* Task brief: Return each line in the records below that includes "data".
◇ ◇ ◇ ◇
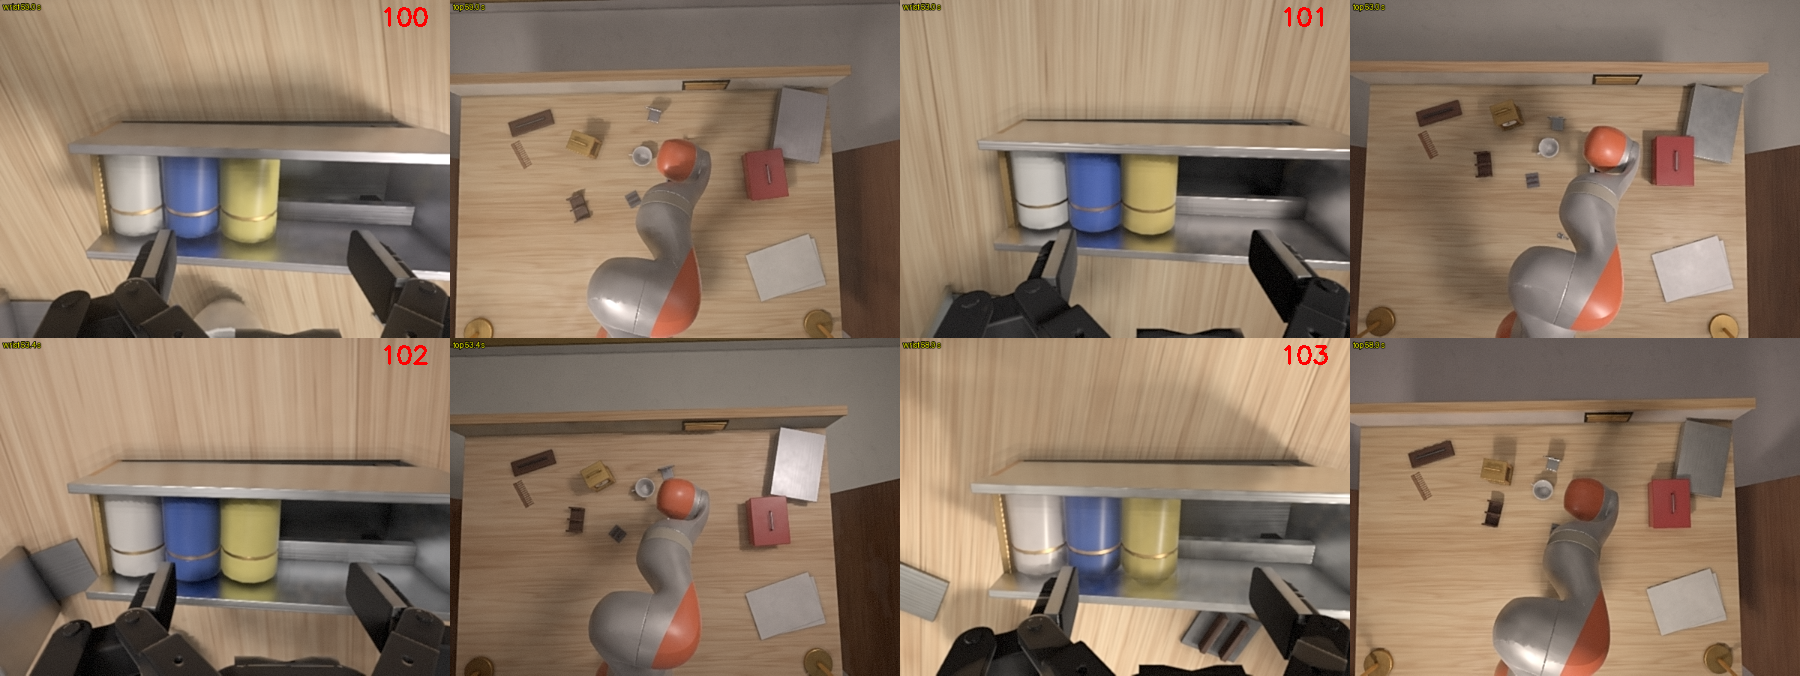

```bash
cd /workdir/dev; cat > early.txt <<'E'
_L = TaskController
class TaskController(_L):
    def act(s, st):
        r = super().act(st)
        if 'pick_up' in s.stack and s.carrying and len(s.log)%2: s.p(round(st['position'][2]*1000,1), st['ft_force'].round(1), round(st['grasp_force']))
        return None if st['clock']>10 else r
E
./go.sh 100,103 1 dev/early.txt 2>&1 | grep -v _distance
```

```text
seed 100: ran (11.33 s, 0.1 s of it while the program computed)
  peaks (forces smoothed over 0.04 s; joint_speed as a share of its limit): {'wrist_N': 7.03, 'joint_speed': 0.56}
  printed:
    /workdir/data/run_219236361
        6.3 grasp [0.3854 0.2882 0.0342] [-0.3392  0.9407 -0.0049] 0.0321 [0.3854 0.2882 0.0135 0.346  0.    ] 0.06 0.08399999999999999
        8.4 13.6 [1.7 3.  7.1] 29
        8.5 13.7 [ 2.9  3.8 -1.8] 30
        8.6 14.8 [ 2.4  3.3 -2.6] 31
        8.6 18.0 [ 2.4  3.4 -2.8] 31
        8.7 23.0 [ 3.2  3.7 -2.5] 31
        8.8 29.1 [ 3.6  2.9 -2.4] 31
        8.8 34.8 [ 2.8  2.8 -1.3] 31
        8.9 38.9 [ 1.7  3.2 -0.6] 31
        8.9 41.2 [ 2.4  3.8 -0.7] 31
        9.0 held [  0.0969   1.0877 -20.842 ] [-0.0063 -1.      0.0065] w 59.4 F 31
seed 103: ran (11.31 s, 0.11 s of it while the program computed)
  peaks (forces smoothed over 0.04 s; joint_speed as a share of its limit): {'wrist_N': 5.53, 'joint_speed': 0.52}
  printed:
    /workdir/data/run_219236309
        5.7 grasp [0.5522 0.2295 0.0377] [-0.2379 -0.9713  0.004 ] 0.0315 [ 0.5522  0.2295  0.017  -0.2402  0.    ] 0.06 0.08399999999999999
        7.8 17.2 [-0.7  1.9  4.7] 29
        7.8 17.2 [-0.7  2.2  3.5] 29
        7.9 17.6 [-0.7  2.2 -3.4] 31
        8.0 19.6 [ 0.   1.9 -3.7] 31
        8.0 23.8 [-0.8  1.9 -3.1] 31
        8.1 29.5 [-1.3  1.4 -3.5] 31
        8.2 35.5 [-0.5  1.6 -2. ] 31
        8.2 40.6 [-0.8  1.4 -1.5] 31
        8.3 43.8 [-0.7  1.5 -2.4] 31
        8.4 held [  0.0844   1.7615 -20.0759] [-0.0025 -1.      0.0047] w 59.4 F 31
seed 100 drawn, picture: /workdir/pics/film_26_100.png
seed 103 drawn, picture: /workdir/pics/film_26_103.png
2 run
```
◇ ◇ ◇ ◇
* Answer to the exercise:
    /workdir/data/run_219236361
    /workdir/data/run_219236309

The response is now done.